第二次世界大戦、日本にも響いた独ソ戦の要諦 ソ連という巨大な岩塊は流れを転回させた

東洋経済オンライン / 2019年9月18日 8時10分

ゆえに、独ソ開戦を伝える最初の情報(1941年6月5日に、大島浩駐独大使が報告してきた)を得て以来、東京では、対ソ政策を巡って、激しい議論が交わされることになる。松岡洋右外務大臣は、4月に日ソ中立条約を締結したばかりであるにもかかわらず、即時対ソ参戦を主張した。対ソ戦に引き込まれることを警戒する海軍は、独ソ戦への介入反対を唱える。陸軍に至っては、南進論、北進論、南北準備論(対ソ、対英のいずれにも開戦することなく、南北両面に対応できるよう戦力を強化すべしとの主張)に分かれ、内部でも対立する始末であった。

しかし、陸海軍首脳部は妥協にこぎつけることができ、南北準備陣を進め、好機が到来した場合にのみ独ソ戦に介入するという「帝国国策要綱」を作成する。これは、7月2日の御前会議で裁可された。世にいう「熟柿(じゅくし)主義」、柿が熟れて落ちるのを待つのにたとえ、労せずして成果を得んとする方針である。その実は機会主義にほかならない。

■北進の幻

事実、この「帝国国策要綱」は、不介入を原則としていたものの、独ソ戦が日本に有利に進んだ場合には、武力を行使して「北方問題」を解決するため、ひそかに対ソ戦力を準備すると定めていた。つまり、対独戦に兵力を引き抜かれ、極東ソ連軍が弱体化したときには、対ソ戦に突入するとの含みだ。そのための戦力を整えるべく、1941年7月5日、東條英機陸軍大臣は、「関東軍特種演習」と称される動員計画を承認した。

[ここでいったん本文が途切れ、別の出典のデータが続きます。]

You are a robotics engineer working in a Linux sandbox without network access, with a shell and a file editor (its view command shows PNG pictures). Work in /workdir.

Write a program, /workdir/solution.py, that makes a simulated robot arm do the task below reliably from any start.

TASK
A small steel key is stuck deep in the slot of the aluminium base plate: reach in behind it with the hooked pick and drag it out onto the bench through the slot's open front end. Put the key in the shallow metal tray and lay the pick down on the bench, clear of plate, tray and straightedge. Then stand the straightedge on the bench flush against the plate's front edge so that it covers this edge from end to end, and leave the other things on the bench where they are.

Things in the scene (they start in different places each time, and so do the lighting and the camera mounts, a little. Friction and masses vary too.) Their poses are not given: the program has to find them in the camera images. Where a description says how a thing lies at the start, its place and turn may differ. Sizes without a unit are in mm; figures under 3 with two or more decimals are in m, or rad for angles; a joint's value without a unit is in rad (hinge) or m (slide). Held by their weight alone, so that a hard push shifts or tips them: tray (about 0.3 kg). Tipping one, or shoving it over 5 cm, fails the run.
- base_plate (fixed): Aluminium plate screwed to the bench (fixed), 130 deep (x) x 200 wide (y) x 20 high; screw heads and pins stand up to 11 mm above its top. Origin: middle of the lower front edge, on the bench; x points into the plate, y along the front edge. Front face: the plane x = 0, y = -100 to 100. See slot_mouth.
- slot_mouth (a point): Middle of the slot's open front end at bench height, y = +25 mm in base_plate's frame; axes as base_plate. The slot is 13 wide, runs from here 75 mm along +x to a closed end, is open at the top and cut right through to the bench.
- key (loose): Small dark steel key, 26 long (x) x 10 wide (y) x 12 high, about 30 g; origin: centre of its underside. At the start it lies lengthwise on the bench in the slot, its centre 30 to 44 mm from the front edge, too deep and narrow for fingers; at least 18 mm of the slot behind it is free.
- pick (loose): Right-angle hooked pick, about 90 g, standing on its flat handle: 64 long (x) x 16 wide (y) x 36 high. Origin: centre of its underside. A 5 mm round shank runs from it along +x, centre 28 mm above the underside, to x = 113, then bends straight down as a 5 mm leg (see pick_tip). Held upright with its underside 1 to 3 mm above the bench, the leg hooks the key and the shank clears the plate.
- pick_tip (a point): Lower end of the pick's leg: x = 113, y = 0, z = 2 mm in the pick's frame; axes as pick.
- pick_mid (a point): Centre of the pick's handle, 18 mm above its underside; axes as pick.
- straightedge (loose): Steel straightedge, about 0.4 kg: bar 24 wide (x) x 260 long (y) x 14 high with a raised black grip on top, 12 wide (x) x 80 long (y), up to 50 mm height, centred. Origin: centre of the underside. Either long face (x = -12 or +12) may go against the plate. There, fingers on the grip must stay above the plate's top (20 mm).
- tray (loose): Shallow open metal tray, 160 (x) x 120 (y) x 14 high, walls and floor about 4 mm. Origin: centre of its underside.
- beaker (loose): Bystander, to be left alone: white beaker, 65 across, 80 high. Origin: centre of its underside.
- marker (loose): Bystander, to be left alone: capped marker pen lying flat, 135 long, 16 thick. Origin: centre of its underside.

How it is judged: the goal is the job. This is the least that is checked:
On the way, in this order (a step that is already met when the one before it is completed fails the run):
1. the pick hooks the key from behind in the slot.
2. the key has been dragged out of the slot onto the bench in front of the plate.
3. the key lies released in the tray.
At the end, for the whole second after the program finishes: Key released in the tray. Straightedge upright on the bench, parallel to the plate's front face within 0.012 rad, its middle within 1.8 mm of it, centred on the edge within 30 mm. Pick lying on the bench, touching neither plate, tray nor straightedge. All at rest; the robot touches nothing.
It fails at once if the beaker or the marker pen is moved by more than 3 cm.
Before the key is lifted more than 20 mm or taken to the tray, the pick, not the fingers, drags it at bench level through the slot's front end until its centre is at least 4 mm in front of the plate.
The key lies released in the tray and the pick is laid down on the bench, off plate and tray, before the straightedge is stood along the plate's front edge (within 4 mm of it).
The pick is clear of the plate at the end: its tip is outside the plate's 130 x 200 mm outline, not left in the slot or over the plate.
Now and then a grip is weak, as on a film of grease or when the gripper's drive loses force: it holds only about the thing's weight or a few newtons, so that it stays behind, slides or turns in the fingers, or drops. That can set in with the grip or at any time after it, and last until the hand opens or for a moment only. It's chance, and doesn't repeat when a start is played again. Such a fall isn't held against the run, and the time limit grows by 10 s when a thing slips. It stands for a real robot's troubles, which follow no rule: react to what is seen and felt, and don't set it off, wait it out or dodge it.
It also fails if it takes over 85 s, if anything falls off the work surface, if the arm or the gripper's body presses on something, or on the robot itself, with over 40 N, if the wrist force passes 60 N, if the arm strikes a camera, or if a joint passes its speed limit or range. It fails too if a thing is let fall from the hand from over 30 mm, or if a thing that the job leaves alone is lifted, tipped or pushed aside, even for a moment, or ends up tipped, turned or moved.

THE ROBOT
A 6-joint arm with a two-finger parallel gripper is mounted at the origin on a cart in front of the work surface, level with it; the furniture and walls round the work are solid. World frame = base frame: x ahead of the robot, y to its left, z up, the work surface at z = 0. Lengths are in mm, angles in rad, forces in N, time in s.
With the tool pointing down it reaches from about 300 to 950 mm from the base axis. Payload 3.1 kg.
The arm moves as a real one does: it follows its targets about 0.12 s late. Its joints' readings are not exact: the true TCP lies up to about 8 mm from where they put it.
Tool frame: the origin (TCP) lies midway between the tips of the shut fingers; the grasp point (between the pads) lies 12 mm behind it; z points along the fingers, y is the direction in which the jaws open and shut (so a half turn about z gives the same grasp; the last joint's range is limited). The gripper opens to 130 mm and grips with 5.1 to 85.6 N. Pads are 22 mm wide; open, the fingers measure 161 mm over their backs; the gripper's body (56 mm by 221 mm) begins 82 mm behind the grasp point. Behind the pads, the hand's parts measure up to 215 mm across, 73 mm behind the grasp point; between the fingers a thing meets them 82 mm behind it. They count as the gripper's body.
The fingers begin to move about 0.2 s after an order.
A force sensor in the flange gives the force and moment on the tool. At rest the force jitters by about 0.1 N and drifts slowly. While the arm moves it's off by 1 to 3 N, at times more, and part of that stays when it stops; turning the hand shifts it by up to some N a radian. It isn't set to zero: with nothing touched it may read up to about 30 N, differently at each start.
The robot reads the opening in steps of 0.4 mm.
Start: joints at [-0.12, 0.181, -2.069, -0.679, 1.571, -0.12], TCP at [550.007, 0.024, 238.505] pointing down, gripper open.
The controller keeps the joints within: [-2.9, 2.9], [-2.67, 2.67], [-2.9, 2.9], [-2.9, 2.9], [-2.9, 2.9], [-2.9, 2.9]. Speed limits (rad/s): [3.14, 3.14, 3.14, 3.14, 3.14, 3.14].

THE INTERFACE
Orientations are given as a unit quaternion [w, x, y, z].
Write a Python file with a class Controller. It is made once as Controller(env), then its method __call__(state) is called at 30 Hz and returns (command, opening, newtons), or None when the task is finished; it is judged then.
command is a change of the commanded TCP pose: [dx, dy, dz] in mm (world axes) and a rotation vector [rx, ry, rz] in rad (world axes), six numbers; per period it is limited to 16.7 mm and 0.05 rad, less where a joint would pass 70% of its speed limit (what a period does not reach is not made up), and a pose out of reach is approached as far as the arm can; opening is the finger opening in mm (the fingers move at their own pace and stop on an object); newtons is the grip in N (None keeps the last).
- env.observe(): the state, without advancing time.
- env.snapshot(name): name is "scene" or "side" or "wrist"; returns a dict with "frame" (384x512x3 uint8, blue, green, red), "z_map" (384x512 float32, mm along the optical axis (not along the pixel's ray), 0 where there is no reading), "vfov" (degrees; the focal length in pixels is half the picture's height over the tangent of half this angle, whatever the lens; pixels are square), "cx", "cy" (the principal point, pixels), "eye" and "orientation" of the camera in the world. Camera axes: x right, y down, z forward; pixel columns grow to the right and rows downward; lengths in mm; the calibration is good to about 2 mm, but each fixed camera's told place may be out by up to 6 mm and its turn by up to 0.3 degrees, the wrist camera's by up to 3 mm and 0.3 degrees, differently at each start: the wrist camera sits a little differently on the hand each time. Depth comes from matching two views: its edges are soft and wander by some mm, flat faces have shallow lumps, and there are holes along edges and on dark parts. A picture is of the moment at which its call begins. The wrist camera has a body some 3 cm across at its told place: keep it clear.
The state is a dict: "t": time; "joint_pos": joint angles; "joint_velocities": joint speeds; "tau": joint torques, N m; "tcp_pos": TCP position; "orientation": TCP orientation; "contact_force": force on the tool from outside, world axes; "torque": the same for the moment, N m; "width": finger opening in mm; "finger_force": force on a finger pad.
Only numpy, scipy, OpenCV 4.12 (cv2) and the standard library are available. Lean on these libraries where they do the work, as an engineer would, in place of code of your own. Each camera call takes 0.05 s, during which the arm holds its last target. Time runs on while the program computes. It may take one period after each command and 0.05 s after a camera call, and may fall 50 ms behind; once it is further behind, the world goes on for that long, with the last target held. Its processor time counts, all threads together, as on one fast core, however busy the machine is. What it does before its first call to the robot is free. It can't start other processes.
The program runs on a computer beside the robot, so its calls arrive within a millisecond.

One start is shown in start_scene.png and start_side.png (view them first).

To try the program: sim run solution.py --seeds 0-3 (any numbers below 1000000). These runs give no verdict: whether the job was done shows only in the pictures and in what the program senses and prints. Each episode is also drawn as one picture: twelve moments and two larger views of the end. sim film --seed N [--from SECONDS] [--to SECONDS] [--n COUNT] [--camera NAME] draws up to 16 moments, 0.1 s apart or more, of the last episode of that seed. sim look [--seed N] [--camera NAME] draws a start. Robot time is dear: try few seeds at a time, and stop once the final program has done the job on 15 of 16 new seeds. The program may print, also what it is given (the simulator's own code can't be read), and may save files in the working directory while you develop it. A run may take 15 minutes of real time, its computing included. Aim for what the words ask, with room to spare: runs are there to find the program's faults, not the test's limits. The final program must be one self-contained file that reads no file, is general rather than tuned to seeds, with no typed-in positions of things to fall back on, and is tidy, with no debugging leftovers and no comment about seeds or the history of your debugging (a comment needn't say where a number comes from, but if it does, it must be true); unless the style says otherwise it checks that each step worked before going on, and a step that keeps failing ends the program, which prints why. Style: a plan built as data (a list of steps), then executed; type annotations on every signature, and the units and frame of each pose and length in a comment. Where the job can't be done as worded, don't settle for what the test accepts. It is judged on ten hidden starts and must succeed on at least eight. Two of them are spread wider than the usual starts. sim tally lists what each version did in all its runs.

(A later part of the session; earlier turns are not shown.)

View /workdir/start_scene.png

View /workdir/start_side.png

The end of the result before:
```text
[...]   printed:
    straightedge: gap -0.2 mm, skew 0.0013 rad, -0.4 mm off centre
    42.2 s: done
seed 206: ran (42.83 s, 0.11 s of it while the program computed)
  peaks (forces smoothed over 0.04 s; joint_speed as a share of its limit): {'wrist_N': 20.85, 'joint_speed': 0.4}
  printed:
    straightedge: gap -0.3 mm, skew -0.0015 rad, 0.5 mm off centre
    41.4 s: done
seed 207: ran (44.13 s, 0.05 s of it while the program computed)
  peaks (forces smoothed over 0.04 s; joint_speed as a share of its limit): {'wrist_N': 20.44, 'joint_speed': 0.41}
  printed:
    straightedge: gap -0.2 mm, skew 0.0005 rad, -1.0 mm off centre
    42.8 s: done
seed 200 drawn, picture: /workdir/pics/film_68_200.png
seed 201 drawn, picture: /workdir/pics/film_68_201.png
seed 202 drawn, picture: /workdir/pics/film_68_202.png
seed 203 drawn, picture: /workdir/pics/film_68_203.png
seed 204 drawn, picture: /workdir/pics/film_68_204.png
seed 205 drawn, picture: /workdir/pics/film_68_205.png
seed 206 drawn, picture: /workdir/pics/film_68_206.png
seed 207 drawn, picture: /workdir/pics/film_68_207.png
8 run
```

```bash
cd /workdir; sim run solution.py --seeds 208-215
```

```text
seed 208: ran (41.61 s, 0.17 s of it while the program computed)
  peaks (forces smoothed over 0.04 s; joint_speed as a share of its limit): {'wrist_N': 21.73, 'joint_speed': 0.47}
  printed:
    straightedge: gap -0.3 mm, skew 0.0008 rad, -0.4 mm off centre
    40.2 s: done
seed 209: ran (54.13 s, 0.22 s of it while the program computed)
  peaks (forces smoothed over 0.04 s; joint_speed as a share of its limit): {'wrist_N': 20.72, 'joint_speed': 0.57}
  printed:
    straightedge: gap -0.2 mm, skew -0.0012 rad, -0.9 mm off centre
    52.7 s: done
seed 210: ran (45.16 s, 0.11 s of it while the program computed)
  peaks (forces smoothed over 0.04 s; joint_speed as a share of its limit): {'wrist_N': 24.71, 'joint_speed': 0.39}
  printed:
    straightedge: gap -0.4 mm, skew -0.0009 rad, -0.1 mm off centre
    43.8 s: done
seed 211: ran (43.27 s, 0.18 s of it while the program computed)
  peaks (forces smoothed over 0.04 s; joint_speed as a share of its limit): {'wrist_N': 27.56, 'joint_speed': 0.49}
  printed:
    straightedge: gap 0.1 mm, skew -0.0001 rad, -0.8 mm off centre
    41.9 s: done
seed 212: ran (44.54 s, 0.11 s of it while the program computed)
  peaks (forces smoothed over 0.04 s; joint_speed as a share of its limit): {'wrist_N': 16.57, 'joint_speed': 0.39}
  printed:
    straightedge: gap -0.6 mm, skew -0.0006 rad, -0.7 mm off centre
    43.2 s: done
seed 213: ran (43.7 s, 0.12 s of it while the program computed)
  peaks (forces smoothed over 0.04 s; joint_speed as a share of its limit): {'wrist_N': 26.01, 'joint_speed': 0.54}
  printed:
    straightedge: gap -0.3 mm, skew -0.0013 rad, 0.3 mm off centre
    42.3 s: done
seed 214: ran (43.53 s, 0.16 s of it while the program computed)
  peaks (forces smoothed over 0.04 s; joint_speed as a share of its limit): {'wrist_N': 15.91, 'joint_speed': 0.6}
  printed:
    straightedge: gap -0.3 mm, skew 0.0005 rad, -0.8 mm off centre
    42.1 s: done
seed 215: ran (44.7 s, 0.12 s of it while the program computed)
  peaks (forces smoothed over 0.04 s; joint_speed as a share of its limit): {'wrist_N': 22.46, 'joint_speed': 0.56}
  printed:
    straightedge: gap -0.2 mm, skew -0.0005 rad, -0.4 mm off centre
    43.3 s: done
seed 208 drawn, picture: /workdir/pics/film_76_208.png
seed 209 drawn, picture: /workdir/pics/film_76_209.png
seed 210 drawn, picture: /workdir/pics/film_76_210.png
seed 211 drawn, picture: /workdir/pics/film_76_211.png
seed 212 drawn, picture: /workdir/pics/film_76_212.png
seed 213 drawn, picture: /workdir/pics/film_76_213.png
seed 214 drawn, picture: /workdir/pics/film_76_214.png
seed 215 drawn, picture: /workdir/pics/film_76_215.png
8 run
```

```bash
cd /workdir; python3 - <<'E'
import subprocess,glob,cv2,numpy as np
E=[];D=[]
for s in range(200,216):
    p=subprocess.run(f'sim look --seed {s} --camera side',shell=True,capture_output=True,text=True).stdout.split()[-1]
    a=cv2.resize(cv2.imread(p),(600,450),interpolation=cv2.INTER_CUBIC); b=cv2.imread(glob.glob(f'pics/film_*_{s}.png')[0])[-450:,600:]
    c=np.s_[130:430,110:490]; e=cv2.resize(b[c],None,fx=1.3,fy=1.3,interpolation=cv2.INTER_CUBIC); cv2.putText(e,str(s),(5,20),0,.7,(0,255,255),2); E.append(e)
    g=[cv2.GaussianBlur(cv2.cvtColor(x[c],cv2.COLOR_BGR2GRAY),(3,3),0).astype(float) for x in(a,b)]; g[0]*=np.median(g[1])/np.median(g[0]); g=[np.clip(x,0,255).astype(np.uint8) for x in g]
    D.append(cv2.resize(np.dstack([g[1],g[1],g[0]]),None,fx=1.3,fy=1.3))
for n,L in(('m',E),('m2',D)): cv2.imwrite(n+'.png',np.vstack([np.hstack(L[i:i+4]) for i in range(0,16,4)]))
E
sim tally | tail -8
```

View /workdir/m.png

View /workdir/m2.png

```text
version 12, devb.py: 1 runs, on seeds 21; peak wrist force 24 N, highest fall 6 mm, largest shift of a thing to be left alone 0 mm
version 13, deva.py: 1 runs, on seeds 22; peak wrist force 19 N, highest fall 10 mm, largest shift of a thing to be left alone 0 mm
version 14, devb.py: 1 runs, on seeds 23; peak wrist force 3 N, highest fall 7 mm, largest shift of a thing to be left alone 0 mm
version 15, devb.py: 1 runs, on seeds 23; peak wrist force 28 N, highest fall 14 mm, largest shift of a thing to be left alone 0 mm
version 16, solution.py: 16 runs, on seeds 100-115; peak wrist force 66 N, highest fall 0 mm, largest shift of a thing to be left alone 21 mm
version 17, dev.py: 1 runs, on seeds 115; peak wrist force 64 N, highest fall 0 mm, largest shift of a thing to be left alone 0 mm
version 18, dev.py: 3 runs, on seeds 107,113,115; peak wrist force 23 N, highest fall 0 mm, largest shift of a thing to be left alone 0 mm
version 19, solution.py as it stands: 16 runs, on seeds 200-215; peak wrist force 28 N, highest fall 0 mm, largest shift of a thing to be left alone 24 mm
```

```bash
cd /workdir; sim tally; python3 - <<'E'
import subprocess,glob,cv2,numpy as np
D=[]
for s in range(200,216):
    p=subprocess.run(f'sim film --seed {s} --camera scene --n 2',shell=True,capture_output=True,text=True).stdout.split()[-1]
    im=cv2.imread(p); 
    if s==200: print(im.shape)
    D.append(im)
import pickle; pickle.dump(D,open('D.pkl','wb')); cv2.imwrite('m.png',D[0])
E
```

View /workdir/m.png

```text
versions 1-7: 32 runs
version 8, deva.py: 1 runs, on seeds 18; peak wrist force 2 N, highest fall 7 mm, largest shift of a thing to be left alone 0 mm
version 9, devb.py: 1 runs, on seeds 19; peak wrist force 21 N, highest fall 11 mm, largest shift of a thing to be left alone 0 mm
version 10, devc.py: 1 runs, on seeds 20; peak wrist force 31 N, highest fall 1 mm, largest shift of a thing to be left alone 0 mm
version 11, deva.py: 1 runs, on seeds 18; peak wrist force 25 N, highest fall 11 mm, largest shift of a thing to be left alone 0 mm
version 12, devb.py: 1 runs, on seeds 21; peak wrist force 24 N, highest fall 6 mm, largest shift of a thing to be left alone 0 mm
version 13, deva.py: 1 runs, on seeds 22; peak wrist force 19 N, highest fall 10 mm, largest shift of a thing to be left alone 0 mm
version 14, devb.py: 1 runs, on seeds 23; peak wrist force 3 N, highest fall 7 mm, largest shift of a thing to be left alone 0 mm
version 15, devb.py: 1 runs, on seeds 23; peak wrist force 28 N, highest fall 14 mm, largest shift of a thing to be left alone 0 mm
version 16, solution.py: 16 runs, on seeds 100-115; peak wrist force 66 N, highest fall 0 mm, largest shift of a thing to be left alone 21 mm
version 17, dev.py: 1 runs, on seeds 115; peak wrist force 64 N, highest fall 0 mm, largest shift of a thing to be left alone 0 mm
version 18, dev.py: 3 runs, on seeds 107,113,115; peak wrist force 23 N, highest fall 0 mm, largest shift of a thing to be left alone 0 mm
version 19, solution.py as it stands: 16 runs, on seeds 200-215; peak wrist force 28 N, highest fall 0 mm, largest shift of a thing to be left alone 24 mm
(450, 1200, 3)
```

大動員により、対ソ戦にあたる予定の関東軍を兵力70万以上に増強しようというのである。

こうして、ソ連と「満洲国」の国境には、一触即発の空気がみなぎった。陸軍のなかには、ノモンハン以来の守勢から転じて、ついに対ソ戦を断行する好機が来たとはやりたつ者も少なくなかった。その急先鋒となったのは、陸軍参謀本部作戦部長田中新一少将であり、彼の下には、作戦課長服部卓四郎中佐ならびに作戦班長辻政信中佐という名うての好戦派がいた。

けれども、彼らの「期待」が満たされることはなかった。陸軍参謀本部が開戦の前提条件としたのは、極東ソ連軍の兵力が半減することであった。ところが、極東ソ連軍は、一向に減少する兆しを見せない。一説には、ソ連軍は、極東の精鋭部隊を対独戦に引き抜いたあとに新編部隊を補充する、あるいは、部隊としてはソ満国境にいるのだが、古参の下士官兵や装備のみを抽出し、代わりに新兵や旧式兵器を配備するといった形で、額面上の兵力を維持したといわれる。

いずれにせよ、拙著でも詳述したように、1941年7月後半にはドイツ軍の進撃は鈍り、ソ連の急速な崩壊など考えにくい情勢になってきた。また、日米関係も急激に悪化していたから、北方に剣をかざしたままでいることは、いよいよ困難である。

8月9日、陸軍参謀本部は、ついに年内は対ソ武力行使を実施しないと決定した。とはいえ、「関東軍特種演習」で準備された兵力装備は、やがて太平洋戦争初期段階の南方作戦に転用されていくことになる。1941年に日ソ戦争は起こらなかったが、そこでのソ連の行動は、極東、さらには太平洋での第二次世界大戦の展開に大きな影響を与えていたのである。